Titled “Midnight Zone,” the exhibition revolves around Charrière’s latest video work—an immersive homage to the rich, often invisible biodiversity of the deep sea, where flora and fauna thrive beyond human reach. It’s a realm largely inaccessible not only to our bodies and senses but also to our scientific probing, yet one upon which much of life on Earth depends.
“Midnight Zone is the starting point of a longer journey—a kind of abyssal dream machine that casts light into the unknown,” Charrière told Observer after the press walkthrough. The entire exhibition is an attempt to illuminate a possible expedition into the fragile ecosystems that dwell in oceanic darkness.


Following this initiation, the exhibition deepens—both sensorially and conceptually. Charrière begins to play with theatrical light and sound, guiding us into the abyss via subtle cues. Here, new frequencies reveal and test the outer edges of human perception, exposing the thresholds where our senses begin to falter. “Much of this acoustic activity lies outside human perception—either too low or too high, or occurring in conditions we cannot physically withstand,” Charrière explains, quoting science writer Amorina Kingdon, who reminds us that “the ocean is a hall of voices, most of them beyond our hearing.”
In the pioneering video installation Silent World (Monde de Silence), Charrière delves deeper into the limits of sensory perception beneath the ocean’s surface, where sound drifts beyond the grasp of human ears. The piece centers on a minimal yet immersive gesture: a video projected into water, where sunlight and vapor converge in quiet choreography.
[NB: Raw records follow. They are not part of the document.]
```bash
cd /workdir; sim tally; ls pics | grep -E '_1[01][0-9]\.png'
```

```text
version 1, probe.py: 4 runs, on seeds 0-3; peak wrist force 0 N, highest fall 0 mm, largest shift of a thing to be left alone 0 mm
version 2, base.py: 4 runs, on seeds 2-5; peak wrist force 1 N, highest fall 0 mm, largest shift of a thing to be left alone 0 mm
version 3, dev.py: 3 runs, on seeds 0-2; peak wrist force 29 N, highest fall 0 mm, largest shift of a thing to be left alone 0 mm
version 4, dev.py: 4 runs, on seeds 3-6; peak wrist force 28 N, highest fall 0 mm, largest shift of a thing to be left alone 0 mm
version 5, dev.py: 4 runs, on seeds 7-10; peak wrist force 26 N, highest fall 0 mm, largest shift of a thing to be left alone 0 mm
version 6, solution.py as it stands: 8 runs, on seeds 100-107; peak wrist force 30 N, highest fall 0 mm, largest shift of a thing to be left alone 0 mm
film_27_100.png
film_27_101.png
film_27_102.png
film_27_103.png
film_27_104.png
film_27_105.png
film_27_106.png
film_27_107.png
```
What at first appears to be fire burning underwater reveals itself as a reversed perspective—sunlight captured from beneath the surface, rising upward as viewers gaze down into the basin.
As the caption explains, the title references Jacques Cousteau’s groundbreaking film Le Monde du Silence, one of the first to capture moving images from the ocean depths. Though Cousteau’s earliest dives were paradoxically financed by oil companies seeking new extraction technologies, the footage inadvertently revealed the ocean’s beauty and fragility. Charrière reactivates this contradiction, showing how the very forces that endanger marine ecosystems have also made them visible, inviting reflection on our role in damaging the planet and the possibility of preservation.


In this sense, the entire exhibition poetically hacks into the intricate web of life that binds humans to thousands of other species. At a moment when capitalism is in crisis, and with it, the collapse of an anthropocentric worldview, artists have emerged as vital voices in reimagining interspecies relations. “These, for me, are about shifting perception and finding ways to attune to life-worlds that exist far beyond what human senses can usually access,” Charrière says.
In Albedo, the artist invites viewers to move through the ocean like a cetacean, navigating by pressure and vibration rather than sight, as the submerged world is projected onto the museum’s ceiling. “It was a way to step out of our habitual frame,” he explains. Shot in the icy waters of the Arctic Ocean, the video flips our perspective on the imaginaries that have long shaped our understanding of both the deep sea and deep space. One of the most disorienting yet immersive works in the exhibition invites viewers to lie upside down, gazing at the water of melting glaciers and icebergs the artist filmed in Iceland. This inverted perspective becomes a portal into the subconscious, a destabilizing descent into the eternal flux of all matter. Albedo destabilizes our sense of orientation by inverting the viewer’s gaze and invites a reexamination of the natural cycles that lie above, below and within our understanding.
In another work shaped by three years of research, Charrière follows water in its many forms—ice, vapor, liquid—while exposing the gap in pace between human and ecological time. Across different landscapes and times, with Pitch Drop, Charrière follows ever-changing states of water: with a total of 1,000 individual drops, this piece is designed to span a symbolic 10,000-year timeframe, a temporal scale that reaches beyond the horizon of human history. Continuity becomes the structure, echoing how memory itself is built in unbroken, nonlinear flux.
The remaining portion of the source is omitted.